When offered reenlistment, Caggiano decided his “freedom was priceless,” left the military exactly one year before 9/11, and moved to San Luis Obispo, California where he found his first connection to Californian cannabis. “It was one of the most liberating feelings of my life, besides driving off the military base,” he said.
“I was now experiencing world renowned reggae music such as my first live reggae show of Black Uhuru’s Michael Rose! […],” he added, “Now fast forward to 15 years later and Mr. Rose is going to be the headliner this year to an event I founded, the Humboldt County Cup.”
Caggiano moved to Northern California to attend Humboldt State University for wildlife management and then served with the U.S. Department of Fish and Wildlife. “At this time […] there was a great divide amongst the environmental community and cannabis community,” he added. Here, he discovered that people in the cannabis industry feared advocacy due to; incrimination of cannabis cultivation (whether for medicinal or commercial use), losing their professional jobs (i.e. mental health professionals, doctors, healers), losing their livelihoods to big business, and environmental degradation.
“Although other groups were able to express their views about cannabis, fear hindered cannabis advocates from exercising their freedom of speech.,” said Caggiano.
As a result, his passion as an advocate grew; he founded Humboldt NORML and Emerald Genetics.
“Emerald Genetics is not only the plant, but it’s the people and the reputation we must uphold as stewards of the earth and community. It’s a social movement dedicated to giving back at least 10 percent through unified collective efforts.”

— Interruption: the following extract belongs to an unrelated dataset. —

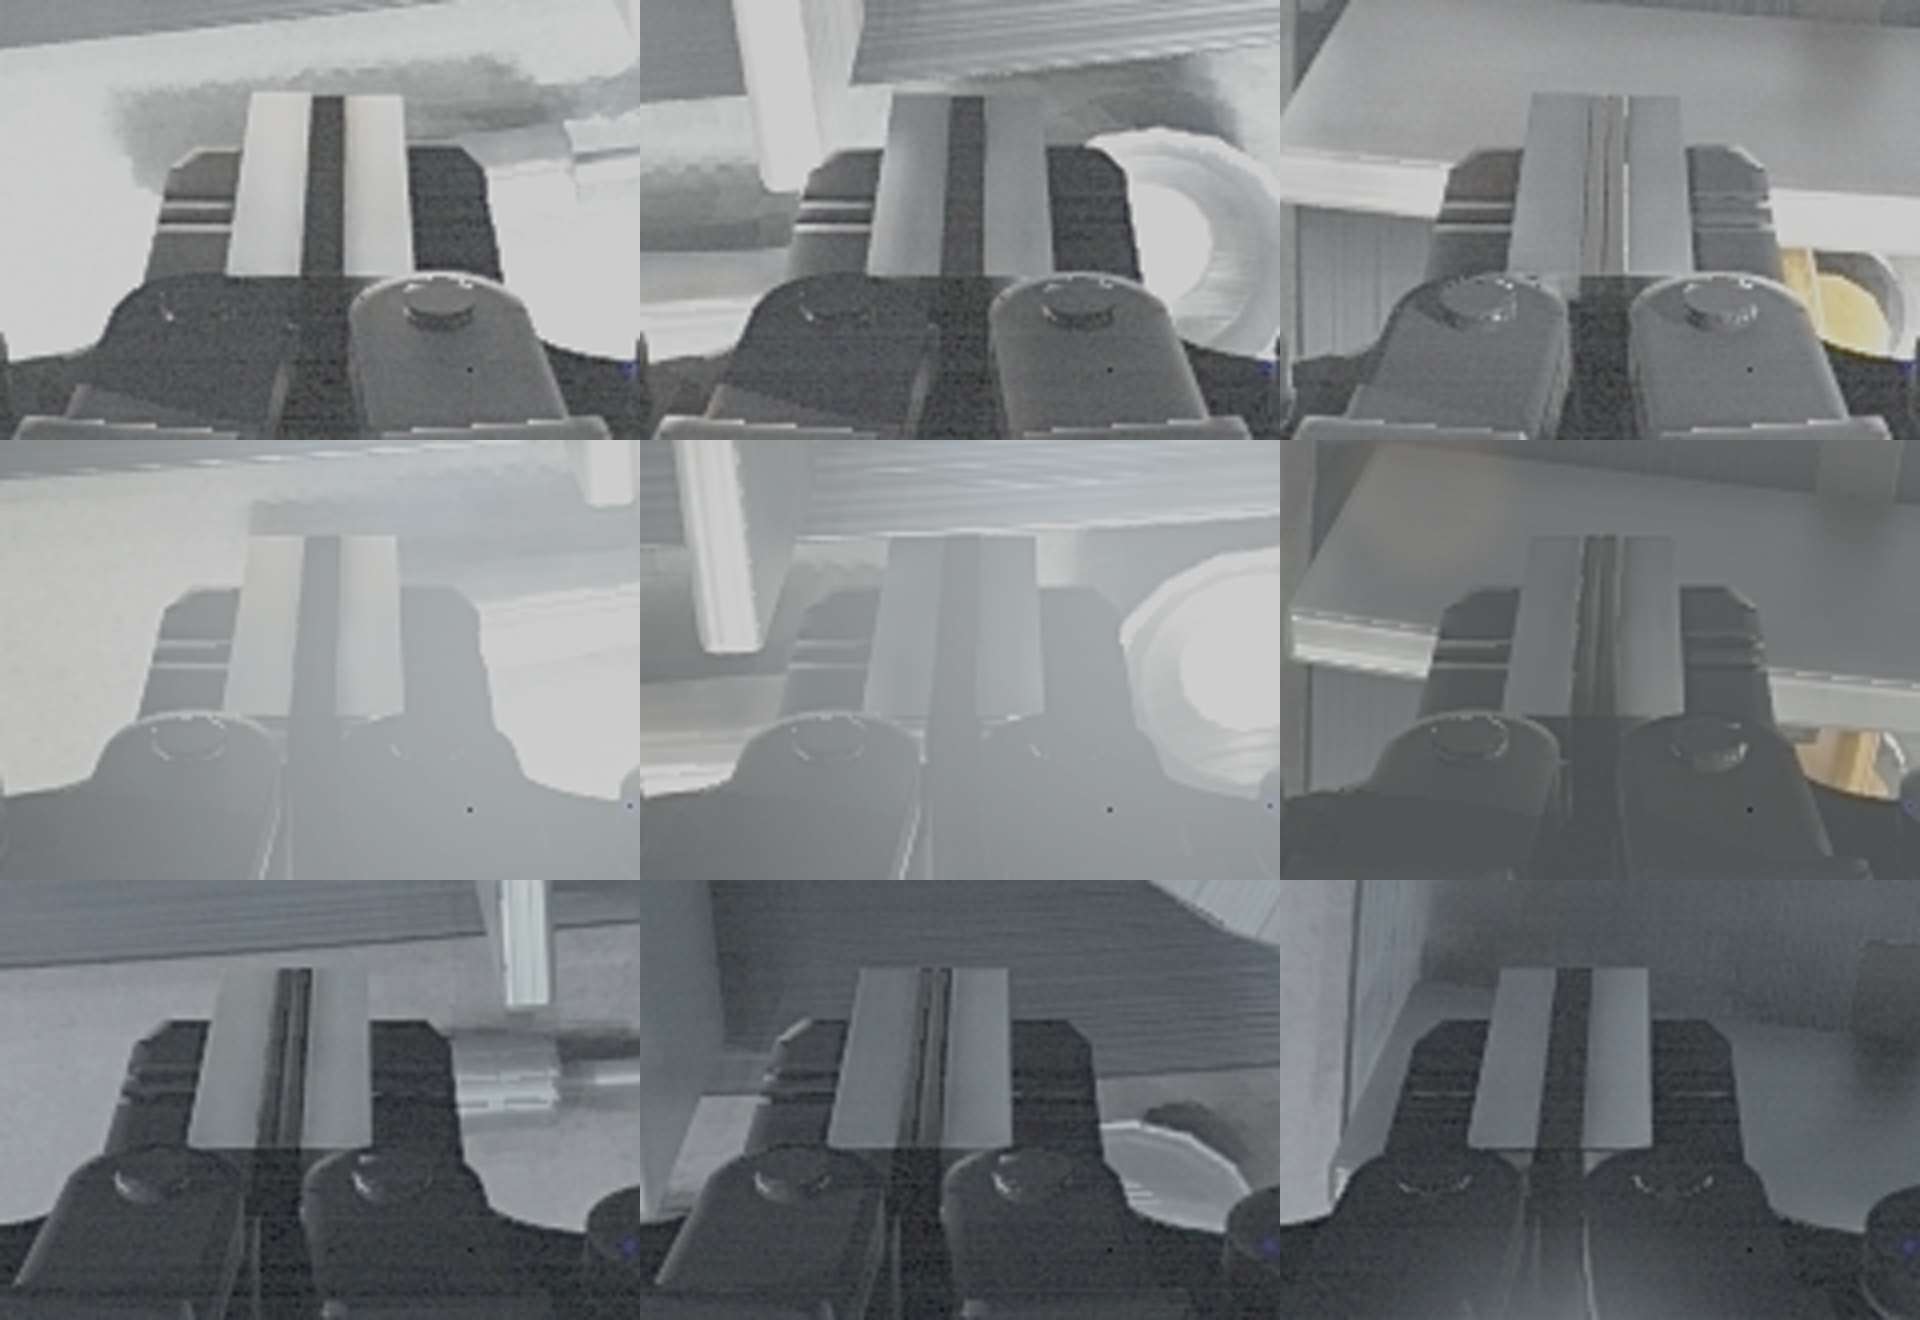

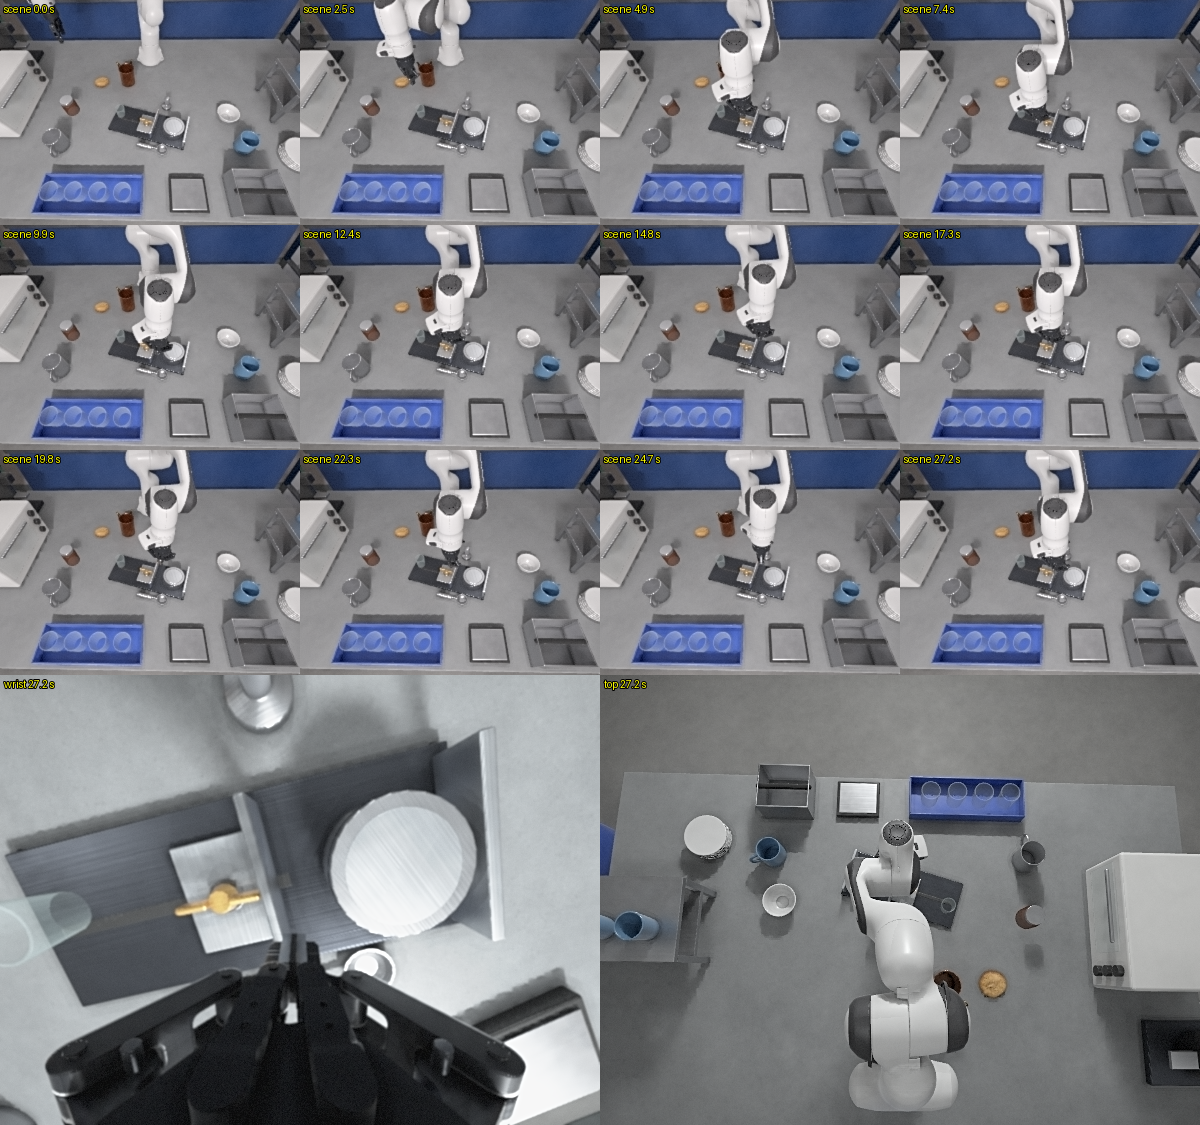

“As a veteran, [and VP for the Humboldt Weed for Warriors Project], we strive for veteran employment. Some of our products are made by veterans. Furthermore, we donate some of these products monthly to 25-30 vets in need.”
“We are a veteran owned collective based in a world renowned area containing the best product in the world — [we’re] good people who want to give back,” Caggiano said.
The company delivers cannabis and non-cannabis related products and services at near cost rates. These high-quality products are cultivated in a clean environment, free of pesticides or fungicides.
In addition to their award winning products, Emerald Genetics emphasizes sustainability. “My six-year experience working with the Fisheries Department provided great insight to our local water resources,” he added, “My expert knowledge managing aquatic resources allowed me to make new recommendations for the cannabis community that were not talked about,” such as considering streamflow based water diversions from December – February, “so that farmers could plan when to divert water during high precipitation events the USGS and NOAA models can shows us.”
Through his correspondence with state and regional organizations, Caggiano has helped debunk myths about water consumption, he added, “Although cannabis and almonds got the bad publicity, wine and beef are much more costly to the environment on a single use basis.”
“There’s only so much water, so we must manage our resources wisely,” Caggiano said, “All agriculture should abide by these rules if we want anything left for our community.”
The company, said Caggiano, aims to be the rule, not the exception: “Emerald Genetics will strive to set the example because it is the right thing to do and not because legislation makes cannabis the double-standard, while pesticides and water continue through other agriculture.”